Hotel Price Comparison (meta search) saves time and helps to find the right price:
When asked about TripAdvisor’s recently launched Hotel Price Comparison function (meta search), 51 percent agree that it ‘has helped me save time during my planning process’ and 52 percent agree that TripAdvisor’s meta search ‘has helped me find the right hotel at the right price’.
How do we differ across the globe?
· TripAdvisor users in Italy are among the most active restaurant review readers. Seventy five percent “always” or “usually” reference TripAdvisor before choosing a restaurant, followed by Spain (60%), UK (53%) and the U.S. (46%).
· TripAdvisor users in India are most likely to avoid booking hotels with no reviews.
· When browsing reviews on TripAdvisor, respondents are most likely focus on recent reviews (both positive and negative) to get the freshest perspective. Respondents in Russia and Japan were the only two markets to prefer to read multiple pages of reviews to get an overall sense of people’s opinions.
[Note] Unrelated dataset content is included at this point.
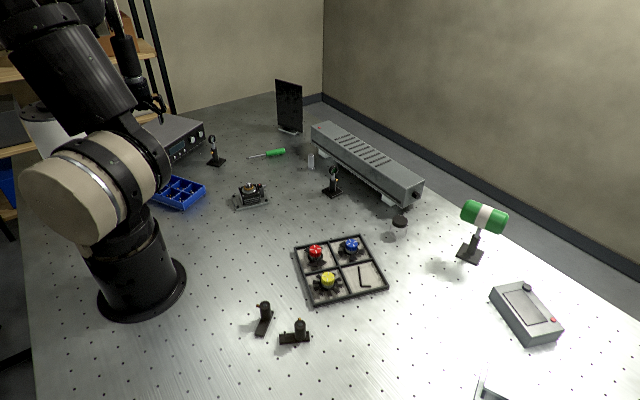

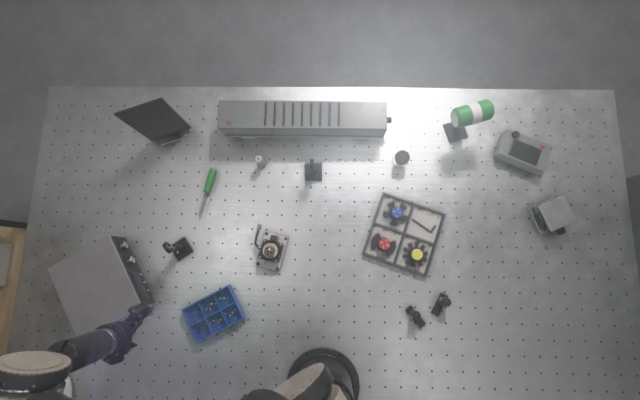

· Roughly seven in 10 (69%) Brazil respondents are more likely to book a hotel that has hotel management responses, significantly higher than most other markets.
“Globally, travellers want to see pictures, they like to book properties that have a lot of accolades, and they like to read the most recent reviews to get a fresh perspective of the hotel, restaurant or attraction,” continues Messing. “The results underpin the need for business owners to not only monitor their online reputation, but to engage as much as possible with their past and potential customers. The benefits are clear – the more engaged the property, the more likely travellers are to book.”
For full infographic and additional information, please visit http://www.tripadvisor.co.uk/TripAdvisorInsights/n2120
*Source: comScore Media Metrix for TripAdvisor Sites, Worldwide, June 2013
**According to PhoCusWright’s “Custom Survey Research Engagement,” prepared for TripAdvisor. December 2013.